Type 1 diabetes mellitus (T1DM) and its associated complications result from the interplay between genetic and environmental factors, with inflammation playing a central role in their pathogenesis. This study aimed to assess the association between TGF-β1 gene variants and T1DM, as well as its neuropathy, in the Algerian population. A case-control study was conducted, analyzing 344 blood samples. The TGF-β1 rs1800470 and rs1800471 were genotyped using the PCR-SSP method. Genotype and allele frequencies were compared among participants, and phenotype-genotype interactions were determined.The results revealed that the TGF-β1 rs1800470 CC genotype was significantly more frequent in patients (OR = 2.08, p = 0.016), while the GC genotype was significantly more frequent in controls (OR = 0.49, p = 0.001).
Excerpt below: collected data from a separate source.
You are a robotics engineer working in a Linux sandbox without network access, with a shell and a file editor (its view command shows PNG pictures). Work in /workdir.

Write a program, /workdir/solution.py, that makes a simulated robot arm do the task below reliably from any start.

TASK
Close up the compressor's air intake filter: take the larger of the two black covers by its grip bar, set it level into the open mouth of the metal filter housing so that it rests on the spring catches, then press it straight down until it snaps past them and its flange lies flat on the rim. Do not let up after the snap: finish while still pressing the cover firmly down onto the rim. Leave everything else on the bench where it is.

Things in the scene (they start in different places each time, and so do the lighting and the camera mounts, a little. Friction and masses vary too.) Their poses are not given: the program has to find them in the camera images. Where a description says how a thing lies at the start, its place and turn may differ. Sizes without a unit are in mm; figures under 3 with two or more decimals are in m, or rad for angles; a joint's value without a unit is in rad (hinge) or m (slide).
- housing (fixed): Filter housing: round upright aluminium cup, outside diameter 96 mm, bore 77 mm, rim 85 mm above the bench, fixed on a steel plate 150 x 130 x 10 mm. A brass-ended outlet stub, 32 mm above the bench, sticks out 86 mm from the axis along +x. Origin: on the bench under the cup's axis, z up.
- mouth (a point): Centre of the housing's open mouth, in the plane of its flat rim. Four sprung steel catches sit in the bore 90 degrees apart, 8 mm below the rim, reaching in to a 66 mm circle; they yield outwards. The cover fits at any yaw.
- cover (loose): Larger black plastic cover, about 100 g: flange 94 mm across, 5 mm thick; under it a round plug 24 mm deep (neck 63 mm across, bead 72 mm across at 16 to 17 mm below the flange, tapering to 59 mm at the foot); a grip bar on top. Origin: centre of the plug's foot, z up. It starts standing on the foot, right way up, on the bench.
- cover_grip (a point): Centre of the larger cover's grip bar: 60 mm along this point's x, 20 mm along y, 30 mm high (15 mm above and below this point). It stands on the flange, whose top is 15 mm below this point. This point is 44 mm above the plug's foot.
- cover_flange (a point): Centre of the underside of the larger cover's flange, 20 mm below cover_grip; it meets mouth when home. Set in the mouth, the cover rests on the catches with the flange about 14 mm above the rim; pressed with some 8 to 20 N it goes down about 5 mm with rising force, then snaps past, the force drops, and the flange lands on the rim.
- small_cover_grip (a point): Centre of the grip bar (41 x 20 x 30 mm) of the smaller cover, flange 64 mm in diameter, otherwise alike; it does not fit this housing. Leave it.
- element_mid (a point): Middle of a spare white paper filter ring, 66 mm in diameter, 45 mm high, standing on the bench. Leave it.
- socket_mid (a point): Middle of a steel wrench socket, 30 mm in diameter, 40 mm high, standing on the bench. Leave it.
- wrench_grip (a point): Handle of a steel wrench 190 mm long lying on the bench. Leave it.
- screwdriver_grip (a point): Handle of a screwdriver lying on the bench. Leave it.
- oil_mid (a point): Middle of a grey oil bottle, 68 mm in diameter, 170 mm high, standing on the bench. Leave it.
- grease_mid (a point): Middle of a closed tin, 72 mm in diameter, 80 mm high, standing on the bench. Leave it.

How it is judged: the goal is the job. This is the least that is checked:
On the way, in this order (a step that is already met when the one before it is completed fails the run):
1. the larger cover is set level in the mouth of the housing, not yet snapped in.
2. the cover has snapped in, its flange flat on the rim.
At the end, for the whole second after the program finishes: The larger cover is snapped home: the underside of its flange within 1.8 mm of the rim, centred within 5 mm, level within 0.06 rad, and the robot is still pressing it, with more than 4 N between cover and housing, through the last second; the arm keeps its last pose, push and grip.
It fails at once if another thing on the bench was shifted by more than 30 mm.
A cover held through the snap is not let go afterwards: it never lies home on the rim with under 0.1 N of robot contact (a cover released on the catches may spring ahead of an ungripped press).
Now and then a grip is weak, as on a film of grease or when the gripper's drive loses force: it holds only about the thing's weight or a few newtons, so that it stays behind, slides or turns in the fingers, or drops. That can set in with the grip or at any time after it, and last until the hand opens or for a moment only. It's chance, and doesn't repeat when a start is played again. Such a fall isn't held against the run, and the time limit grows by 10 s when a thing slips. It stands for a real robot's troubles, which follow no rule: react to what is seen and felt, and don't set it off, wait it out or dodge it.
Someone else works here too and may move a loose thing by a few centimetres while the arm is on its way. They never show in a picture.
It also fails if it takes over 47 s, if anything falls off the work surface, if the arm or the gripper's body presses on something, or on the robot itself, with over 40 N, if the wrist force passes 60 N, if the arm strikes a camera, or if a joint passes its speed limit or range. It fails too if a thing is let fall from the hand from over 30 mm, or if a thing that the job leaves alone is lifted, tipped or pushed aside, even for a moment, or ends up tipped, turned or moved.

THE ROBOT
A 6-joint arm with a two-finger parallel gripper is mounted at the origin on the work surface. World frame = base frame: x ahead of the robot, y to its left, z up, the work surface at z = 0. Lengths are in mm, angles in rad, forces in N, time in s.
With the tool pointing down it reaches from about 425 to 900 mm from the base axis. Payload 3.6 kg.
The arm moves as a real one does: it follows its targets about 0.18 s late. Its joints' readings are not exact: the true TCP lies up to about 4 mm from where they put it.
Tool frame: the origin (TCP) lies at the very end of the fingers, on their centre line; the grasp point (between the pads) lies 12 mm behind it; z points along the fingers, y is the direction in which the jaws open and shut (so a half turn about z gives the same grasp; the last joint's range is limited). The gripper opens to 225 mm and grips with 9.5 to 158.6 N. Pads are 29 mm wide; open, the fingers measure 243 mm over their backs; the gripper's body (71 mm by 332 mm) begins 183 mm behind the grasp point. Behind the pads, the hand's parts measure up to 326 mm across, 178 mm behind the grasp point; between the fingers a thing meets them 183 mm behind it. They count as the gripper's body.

The C allele (OR = 2.97, p < 0.0001) and the GC genotype (OR = 2.93, p = 0.0003) of the TGF-β1 rs1800471 were significantly more frequent in T1DM patients, while the G allele (OR = 0.34, p < 0.0001) and GG genotype (OR = 0.32, p < 0.0001) were more frequent in controls. Furthermore, the GG genotype of rs1800471 was associated with diabetic neuropathy (OR = 3.30, p = 0.03), and carrying at least one copy of the minor C allele was linked to higher levels of total cholesterol (p = 0.0096) and triglycerides (p = 0.001). Based on these data, we suggest an association between the TGF-β1 variants rs1800470 and rs1800471 and susceptibility to T1DM. Furthermore, the rs1800471 variant may be involved in the development of diabetic neuropathy with a possible impact on lipid profiles.